I'm looking into the ExternalValue and, either I miss something obvious, or it will have issues with the GCd host languages.
Consider this scenario (based on Go):
- I create some go value
randomExtrernal = ... - I call
ev = nix_create_external_value(..., randomExtrernal) - I create a new value and call
nix_set_external(..., val, ev) - I store
valin my complimentary go structure that handles the values,goval.
Now, val refcounts ev, and goval refcounts val. No one refcounts the original randomExtrernal though, and the Go GC is free to collect it. It is relatively simply fixable, though, because we can special-case it. If the set value is an external value, then we can have goval hold a reference at both val and randomExtrernal. This way, as long as goval is valid, it properly chains down.
Here's a problem. What if the value referenced by val is then stored in e.g. a list nix side and then returned in a listval? As we wrap listval in golistval, the latter has no visibility whatsoever on listval referencing val. More so, at that point, you cannot back-reference goval.

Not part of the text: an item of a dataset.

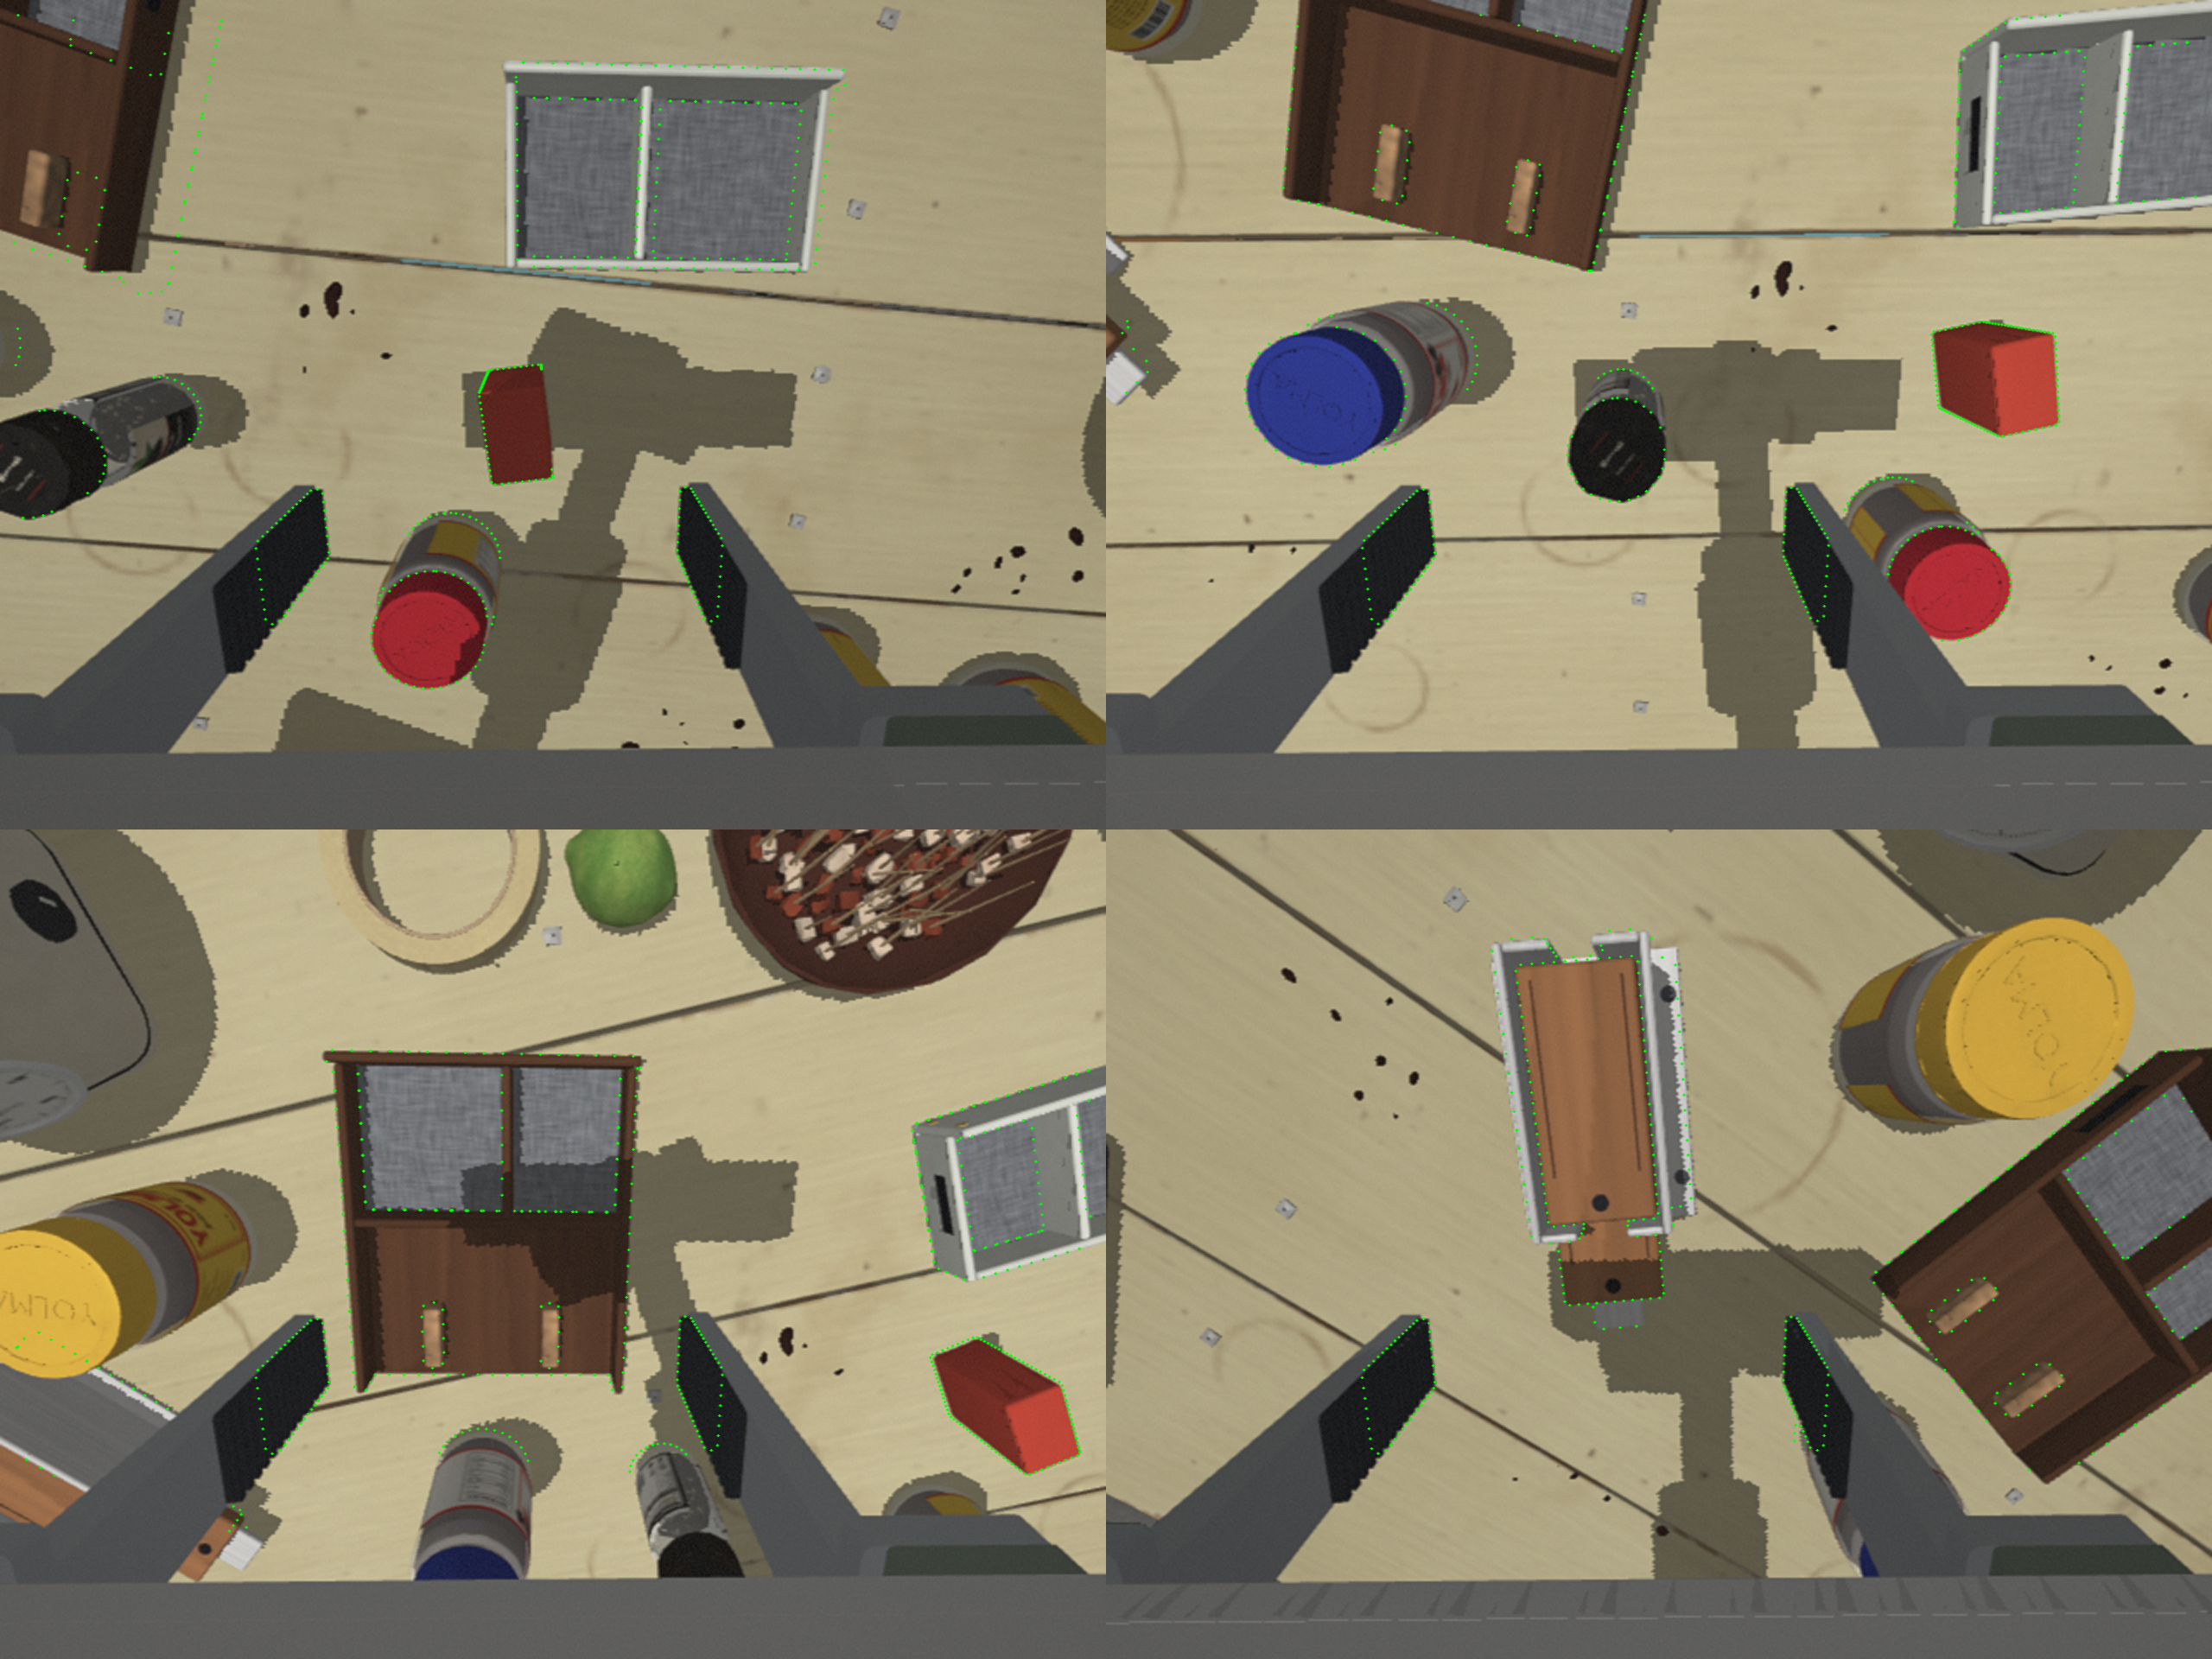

Now here's some GC specifics: it's impossible to force GC to ignore the value, i.e. the value must have a valid reference in the go heap to stay alive. I stumbled on this issue in a very simple code, though where I create string Values and add them into a list.
One option to keep goval and all they reference afloat is to e.g. have a map from int (being the val pointer address) to the goval. And this works, because now you have a globally referenced goval wrappers, they reference external values, everyone's happy. The problem, of course, is that now no values will be ever garbage-collected, because val will always have a strong reference from goval and goval always have a strong reference from the go heap.
Is my thought experiment in here correct?